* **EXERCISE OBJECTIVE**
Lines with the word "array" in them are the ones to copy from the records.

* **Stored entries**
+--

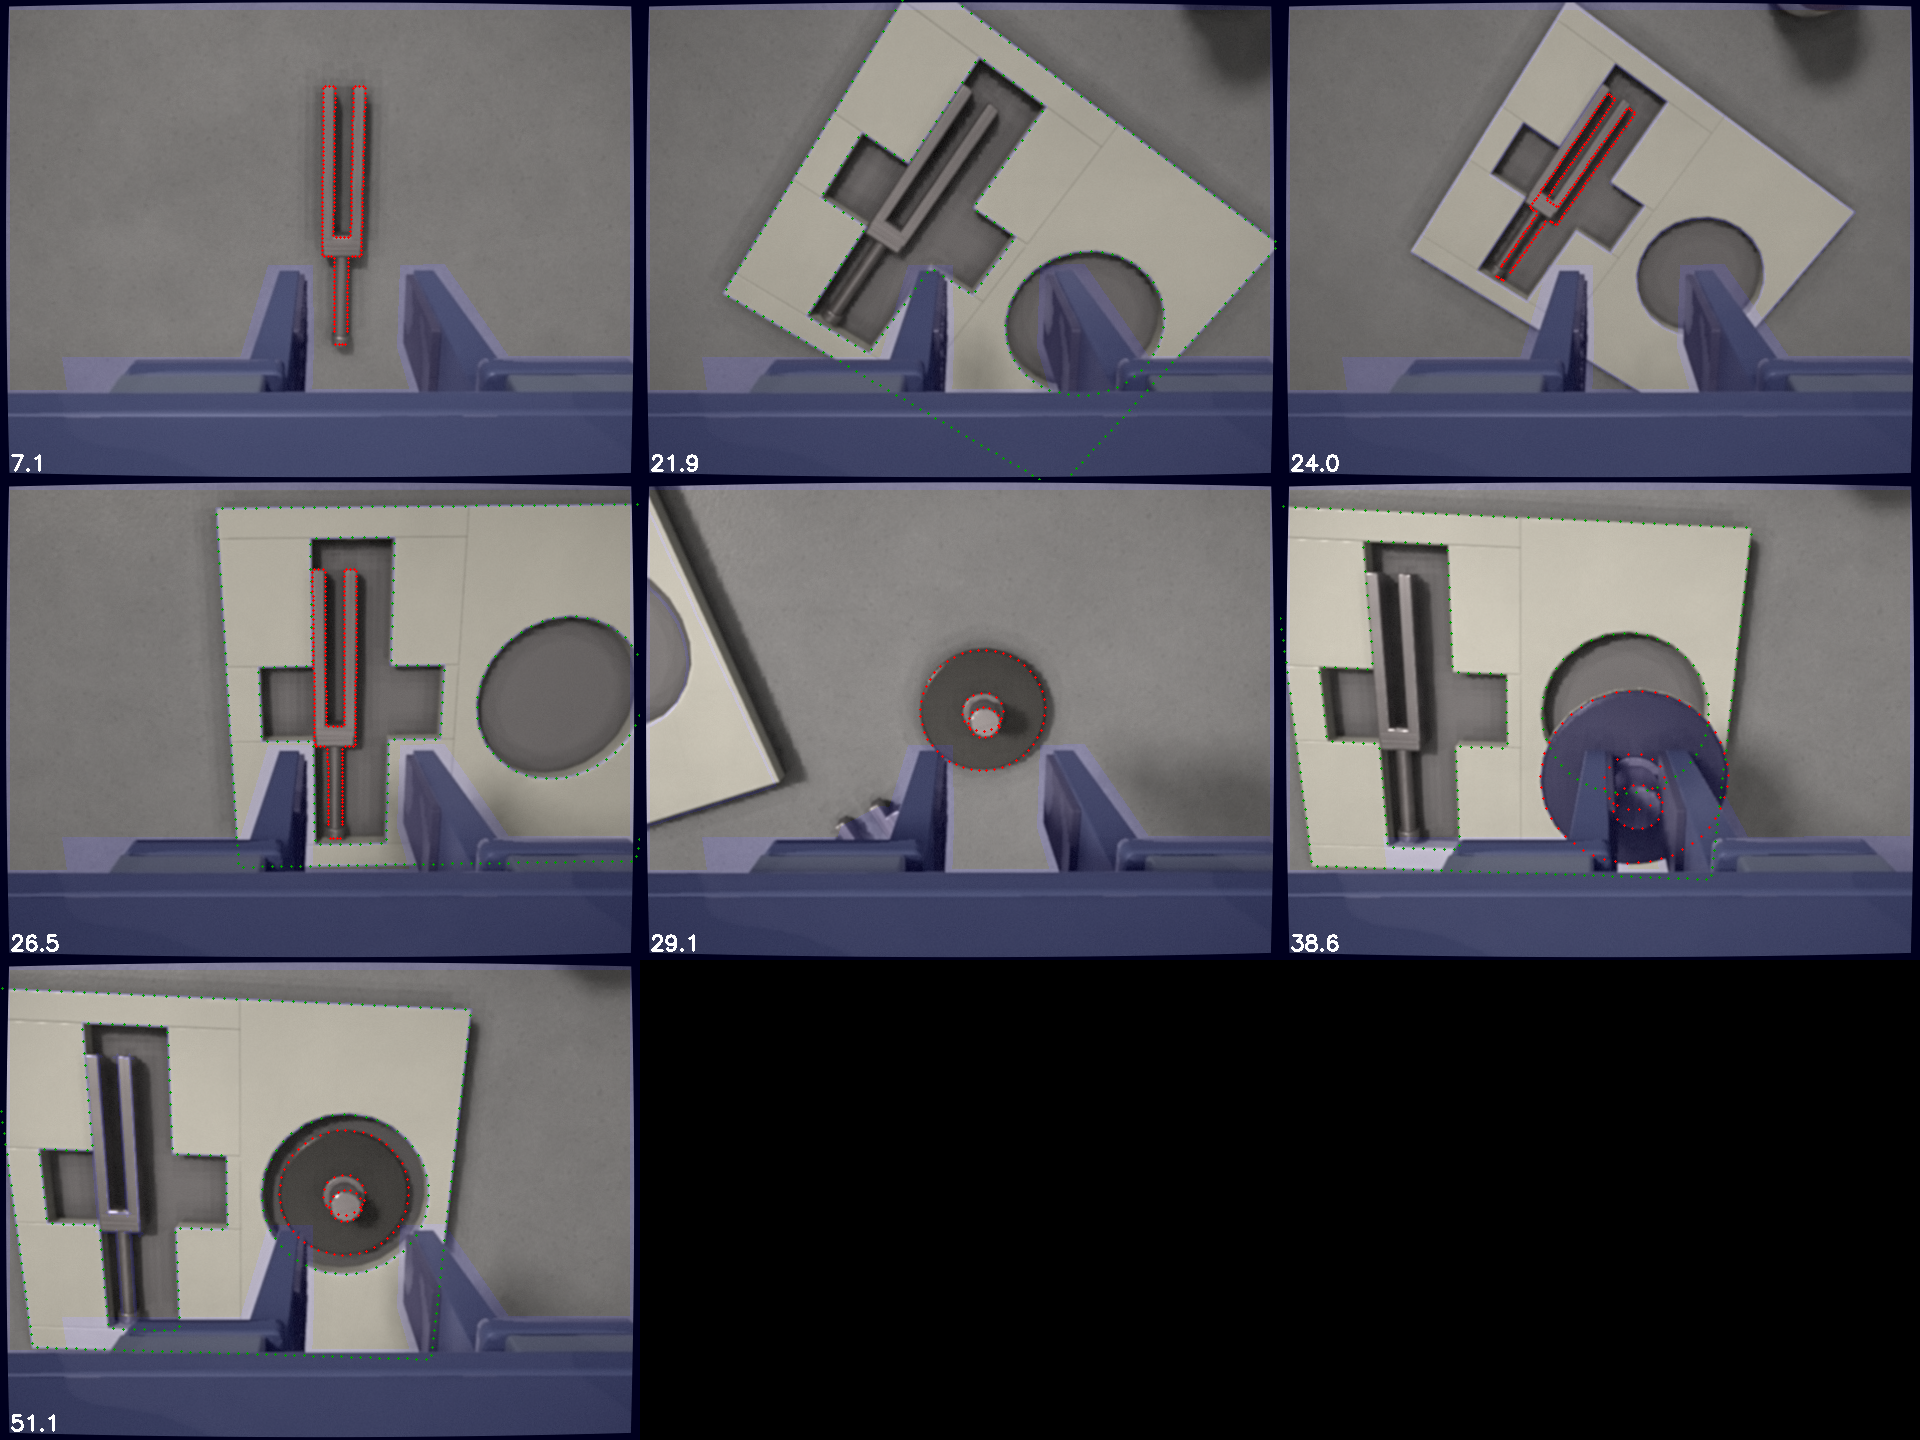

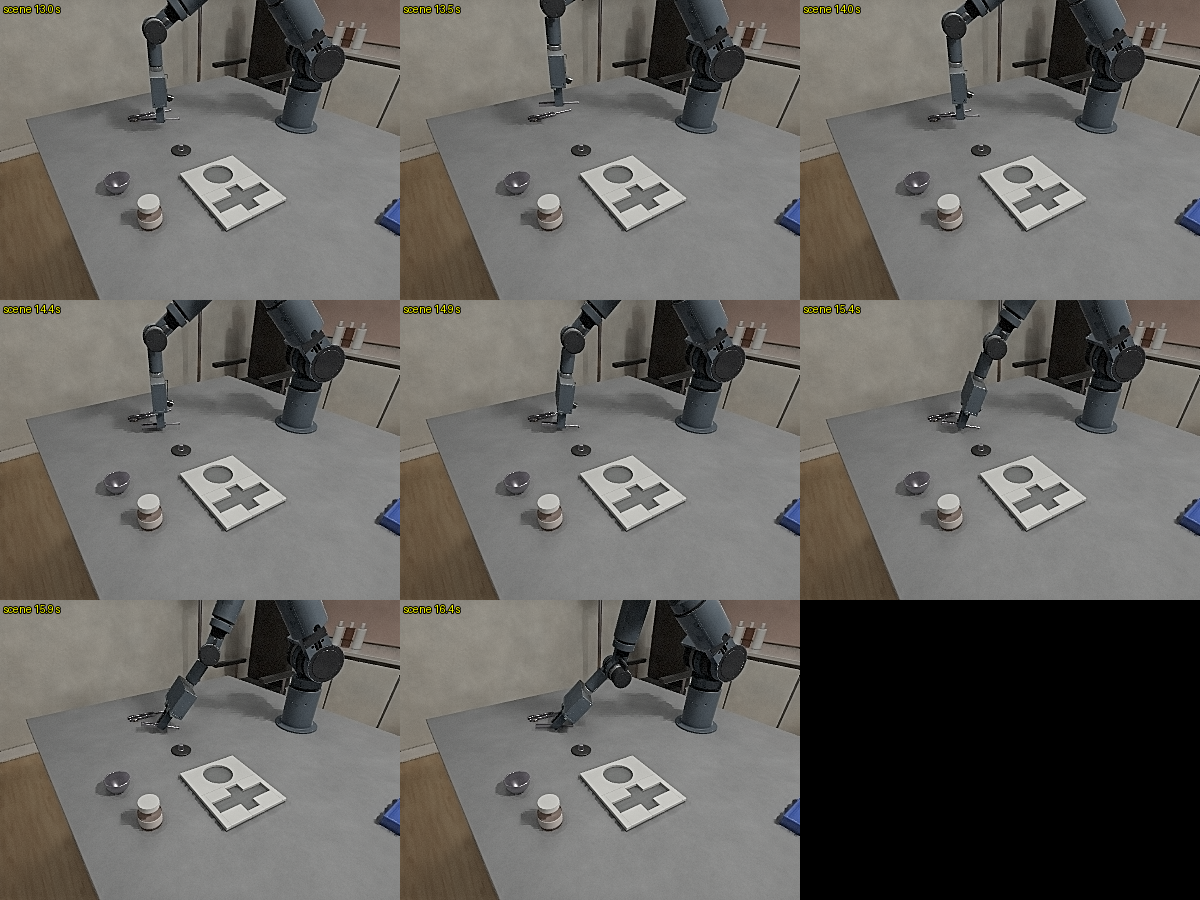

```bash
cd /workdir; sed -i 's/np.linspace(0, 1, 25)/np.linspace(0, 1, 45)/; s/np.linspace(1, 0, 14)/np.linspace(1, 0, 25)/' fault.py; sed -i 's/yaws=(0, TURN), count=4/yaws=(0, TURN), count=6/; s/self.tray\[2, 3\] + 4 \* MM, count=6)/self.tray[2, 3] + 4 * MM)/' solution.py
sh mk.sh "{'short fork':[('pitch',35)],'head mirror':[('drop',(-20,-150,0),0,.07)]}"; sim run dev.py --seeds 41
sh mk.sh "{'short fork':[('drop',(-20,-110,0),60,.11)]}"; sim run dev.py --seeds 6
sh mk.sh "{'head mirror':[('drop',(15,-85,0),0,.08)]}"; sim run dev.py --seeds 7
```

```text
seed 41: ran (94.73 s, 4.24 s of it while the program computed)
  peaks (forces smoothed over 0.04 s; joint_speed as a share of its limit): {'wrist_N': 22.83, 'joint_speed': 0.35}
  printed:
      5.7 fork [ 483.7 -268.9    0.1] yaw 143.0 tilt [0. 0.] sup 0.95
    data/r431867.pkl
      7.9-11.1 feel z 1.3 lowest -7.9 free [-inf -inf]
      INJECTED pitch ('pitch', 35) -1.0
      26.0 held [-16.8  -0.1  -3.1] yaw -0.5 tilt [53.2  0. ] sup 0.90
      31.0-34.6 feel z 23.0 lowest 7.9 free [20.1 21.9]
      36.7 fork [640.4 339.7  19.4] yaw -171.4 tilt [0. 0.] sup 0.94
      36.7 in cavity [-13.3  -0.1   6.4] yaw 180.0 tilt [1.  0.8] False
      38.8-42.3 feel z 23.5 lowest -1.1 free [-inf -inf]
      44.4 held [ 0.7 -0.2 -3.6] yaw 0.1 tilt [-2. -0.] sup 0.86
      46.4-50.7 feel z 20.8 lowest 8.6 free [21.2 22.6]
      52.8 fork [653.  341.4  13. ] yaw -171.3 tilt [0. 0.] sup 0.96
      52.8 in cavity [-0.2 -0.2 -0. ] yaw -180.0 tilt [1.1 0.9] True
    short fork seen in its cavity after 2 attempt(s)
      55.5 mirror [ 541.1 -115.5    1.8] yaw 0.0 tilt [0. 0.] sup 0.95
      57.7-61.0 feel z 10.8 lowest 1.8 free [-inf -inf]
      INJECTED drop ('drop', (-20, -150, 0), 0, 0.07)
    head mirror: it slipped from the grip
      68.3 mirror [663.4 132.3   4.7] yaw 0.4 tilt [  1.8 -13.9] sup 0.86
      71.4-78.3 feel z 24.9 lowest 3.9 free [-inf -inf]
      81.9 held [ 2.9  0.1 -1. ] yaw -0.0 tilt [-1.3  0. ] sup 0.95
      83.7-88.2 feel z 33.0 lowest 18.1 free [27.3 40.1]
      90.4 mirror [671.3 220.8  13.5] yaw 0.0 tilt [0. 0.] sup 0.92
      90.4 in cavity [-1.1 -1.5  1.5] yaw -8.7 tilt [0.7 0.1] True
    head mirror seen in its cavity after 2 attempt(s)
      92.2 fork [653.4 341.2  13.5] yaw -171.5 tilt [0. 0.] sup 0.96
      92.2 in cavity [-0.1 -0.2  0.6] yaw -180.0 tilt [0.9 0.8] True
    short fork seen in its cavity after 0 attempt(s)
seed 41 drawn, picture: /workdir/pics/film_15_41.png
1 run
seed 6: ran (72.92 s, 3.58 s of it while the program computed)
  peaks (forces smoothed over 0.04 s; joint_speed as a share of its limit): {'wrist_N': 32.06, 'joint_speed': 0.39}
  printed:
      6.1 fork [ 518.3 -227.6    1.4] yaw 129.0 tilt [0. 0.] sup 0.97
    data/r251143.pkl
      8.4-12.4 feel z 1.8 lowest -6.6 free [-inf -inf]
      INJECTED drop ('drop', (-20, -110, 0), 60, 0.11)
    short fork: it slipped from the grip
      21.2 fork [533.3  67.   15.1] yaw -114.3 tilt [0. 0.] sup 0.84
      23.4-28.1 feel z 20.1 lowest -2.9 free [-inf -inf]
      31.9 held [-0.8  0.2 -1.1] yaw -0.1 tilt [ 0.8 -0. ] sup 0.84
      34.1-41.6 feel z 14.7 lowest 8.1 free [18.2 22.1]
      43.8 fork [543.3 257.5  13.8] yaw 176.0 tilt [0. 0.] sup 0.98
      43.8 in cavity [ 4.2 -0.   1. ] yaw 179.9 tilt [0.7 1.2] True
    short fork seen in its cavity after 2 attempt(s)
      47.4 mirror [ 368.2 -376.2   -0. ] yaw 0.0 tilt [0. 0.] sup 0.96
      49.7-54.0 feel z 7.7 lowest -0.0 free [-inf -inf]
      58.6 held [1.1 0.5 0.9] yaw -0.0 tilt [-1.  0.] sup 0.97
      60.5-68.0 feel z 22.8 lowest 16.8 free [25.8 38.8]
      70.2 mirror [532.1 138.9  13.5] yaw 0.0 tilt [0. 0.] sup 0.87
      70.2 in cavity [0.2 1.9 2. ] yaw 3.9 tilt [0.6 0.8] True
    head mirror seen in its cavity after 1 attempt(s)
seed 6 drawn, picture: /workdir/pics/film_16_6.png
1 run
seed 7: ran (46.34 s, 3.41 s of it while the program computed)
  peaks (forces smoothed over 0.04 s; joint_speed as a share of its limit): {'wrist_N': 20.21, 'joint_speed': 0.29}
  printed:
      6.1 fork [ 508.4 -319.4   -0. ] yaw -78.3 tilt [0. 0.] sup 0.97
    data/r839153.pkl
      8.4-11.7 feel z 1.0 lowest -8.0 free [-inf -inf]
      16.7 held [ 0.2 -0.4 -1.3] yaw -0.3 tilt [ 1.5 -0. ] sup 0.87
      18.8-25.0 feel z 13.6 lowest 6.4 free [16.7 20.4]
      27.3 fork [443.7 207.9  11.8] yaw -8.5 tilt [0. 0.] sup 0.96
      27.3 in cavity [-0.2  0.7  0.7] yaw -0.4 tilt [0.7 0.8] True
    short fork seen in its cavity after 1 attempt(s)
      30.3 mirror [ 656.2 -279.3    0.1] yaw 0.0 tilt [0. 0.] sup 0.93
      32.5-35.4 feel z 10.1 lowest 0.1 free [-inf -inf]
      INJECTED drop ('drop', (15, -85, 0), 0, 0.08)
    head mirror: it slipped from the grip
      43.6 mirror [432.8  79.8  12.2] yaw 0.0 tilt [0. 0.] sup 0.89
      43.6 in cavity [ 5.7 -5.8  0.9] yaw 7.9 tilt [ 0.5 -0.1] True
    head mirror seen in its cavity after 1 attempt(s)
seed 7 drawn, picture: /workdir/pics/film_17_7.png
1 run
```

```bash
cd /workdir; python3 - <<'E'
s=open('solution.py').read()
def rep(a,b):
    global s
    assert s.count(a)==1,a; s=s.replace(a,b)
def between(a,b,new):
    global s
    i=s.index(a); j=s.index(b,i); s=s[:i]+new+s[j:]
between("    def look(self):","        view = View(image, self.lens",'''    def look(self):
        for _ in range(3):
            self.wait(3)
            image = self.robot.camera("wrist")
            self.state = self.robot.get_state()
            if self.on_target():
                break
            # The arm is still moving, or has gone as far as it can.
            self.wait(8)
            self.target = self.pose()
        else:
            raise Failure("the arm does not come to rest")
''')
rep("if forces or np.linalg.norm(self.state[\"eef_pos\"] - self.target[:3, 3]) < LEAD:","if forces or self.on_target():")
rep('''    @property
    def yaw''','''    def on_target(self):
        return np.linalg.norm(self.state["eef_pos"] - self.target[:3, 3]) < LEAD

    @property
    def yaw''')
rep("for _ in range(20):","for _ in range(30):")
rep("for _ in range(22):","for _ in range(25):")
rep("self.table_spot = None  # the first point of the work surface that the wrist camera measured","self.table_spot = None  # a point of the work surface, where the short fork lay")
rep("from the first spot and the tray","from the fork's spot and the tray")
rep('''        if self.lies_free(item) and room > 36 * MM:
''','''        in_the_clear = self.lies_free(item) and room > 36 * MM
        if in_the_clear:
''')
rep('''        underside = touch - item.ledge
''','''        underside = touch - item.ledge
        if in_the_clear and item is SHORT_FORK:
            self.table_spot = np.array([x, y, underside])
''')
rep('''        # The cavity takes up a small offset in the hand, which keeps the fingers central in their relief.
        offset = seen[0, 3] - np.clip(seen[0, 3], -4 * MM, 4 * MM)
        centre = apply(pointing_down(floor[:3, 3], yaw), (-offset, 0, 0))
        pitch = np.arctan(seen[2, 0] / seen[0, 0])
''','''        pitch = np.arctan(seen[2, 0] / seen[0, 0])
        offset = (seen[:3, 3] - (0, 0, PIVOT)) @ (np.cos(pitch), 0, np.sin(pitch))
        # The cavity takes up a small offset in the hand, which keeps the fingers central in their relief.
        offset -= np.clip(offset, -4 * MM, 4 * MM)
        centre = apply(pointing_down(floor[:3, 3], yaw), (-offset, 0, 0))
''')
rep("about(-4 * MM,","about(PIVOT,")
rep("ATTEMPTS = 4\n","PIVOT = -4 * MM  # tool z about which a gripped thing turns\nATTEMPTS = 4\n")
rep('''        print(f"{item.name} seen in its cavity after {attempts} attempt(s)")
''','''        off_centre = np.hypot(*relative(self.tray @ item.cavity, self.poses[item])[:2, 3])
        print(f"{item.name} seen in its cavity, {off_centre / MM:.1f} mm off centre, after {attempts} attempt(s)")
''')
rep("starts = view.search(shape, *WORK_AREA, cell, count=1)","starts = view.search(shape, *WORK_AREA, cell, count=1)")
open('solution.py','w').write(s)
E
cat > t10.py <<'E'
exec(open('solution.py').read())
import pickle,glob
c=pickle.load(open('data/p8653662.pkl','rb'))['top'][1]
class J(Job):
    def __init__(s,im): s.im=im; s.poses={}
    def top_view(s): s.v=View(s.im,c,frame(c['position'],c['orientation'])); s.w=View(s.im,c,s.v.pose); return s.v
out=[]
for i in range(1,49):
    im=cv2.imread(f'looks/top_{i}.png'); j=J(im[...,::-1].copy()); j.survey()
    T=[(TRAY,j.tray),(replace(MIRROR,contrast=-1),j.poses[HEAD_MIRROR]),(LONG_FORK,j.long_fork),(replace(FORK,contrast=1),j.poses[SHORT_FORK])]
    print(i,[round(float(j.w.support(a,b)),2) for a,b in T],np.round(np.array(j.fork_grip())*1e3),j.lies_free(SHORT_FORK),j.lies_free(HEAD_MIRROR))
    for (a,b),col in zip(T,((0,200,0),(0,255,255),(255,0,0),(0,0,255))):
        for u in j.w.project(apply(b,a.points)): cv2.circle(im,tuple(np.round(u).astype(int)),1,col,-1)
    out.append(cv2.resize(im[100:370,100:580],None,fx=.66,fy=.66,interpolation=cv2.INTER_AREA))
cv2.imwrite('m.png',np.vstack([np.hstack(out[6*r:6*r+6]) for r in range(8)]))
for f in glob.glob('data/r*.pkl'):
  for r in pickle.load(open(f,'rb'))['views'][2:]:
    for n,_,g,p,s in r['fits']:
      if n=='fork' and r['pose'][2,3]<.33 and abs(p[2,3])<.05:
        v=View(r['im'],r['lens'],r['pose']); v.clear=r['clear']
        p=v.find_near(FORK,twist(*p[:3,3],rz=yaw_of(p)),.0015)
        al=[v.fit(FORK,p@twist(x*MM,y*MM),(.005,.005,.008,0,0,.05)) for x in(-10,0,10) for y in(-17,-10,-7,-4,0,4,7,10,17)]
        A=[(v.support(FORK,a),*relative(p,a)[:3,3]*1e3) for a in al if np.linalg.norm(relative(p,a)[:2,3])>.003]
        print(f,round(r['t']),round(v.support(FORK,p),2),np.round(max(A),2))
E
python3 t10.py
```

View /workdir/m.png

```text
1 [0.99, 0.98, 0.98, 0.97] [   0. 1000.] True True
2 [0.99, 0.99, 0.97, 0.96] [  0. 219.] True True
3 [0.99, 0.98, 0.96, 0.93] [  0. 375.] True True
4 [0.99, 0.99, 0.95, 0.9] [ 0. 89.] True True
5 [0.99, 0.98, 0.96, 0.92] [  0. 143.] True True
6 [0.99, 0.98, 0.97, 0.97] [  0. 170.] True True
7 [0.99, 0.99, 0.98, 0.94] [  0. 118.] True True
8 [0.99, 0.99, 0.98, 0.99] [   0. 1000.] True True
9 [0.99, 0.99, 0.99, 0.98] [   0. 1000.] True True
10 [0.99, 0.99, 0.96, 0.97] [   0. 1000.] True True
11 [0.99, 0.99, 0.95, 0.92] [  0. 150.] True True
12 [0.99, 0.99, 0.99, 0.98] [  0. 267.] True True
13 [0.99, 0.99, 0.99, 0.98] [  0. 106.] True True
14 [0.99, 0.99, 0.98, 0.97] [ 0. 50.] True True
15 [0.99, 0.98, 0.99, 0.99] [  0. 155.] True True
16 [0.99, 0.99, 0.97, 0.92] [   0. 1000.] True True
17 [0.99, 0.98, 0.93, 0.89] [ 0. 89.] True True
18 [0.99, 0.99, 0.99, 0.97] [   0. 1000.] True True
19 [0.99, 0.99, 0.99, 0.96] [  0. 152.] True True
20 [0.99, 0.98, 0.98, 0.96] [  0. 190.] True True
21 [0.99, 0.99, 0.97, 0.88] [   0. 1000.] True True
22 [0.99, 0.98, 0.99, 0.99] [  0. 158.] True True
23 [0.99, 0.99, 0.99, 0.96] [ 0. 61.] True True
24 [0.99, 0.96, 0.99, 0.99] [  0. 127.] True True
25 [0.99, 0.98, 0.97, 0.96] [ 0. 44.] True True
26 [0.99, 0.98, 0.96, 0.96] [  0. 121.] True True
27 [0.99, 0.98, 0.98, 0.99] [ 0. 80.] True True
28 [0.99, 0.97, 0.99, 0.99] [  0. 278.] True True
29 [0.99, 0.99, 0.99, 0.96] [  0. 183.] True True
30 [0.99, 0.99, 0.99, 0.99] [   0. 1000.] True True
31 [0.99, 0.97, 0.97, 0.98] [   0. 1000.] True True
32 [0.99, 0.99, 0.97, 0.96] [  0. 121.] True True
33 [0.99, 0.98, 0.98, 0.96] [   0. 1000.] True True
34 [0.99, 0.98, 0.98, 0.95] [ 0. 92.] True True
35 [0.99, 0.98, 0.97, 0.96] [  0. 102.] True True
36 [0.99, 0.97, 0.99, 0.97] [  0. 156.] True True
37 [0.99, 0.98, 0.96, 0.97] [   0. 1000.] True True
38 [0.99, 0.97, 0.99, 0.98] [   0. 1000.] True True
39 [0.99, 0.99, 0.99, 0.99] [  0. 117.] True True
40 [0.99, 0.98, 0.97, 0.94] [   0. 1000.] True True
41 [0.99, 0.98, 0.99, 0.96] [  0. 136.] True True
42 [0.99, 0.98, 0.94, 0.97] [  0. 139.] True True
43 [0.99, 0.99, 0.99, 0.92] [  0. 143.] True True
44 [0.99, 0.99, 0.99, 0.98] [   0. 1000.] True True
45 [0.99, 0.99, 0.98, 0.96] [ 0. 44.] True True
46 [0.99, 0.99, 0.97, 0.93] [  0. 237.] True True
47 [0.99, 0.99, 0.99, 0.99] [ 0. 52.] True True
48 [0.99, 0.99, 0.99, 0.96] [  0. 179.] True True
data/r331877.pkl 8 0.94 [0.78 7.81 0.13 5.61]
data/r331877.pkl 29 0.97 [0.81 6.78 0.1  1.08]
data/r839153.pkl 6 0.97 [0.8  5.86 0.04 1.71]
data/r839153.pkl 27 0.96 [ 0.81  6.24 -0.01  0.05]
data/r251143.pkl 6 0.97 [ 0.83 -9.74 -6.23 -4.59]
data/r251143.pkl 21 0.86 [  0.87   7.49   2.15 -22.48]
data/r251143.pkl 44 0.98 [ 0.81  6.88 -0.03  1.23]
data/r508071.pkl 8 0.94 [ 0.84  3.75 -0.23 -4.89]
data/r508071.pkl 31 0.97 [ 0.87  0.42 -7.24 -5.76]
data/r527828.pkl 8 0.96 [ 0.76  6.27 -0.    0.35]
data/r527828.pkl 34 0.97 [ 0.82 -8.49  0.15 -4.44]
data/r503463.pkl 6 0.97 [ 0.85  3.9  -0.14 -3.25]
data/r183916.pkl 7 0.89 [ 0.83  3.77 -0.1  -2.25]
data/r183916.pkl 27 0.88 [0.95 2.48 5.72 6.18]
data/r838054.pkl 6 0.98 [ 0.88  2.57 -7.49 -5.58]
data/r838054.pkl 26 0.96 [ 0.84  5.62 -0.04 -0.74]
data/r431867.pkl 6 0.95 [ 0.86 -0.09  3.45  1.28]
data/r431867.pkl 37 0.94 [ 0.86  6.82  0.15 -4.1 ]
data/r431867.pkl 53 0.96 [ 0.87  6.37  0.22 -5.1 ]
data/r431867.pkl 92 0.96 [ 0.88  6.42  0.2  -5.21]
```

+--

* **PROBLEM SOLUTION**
            self.table_spot = np.array([x, y, underside])
    print(i,[round(float(j.w.support(a,b)),2) for a,b in T],np.round(np.array(j.fork_grip())*1e3),j.lies_free(SHORT_FORK),j.lies_free(HEAD_MIRROR))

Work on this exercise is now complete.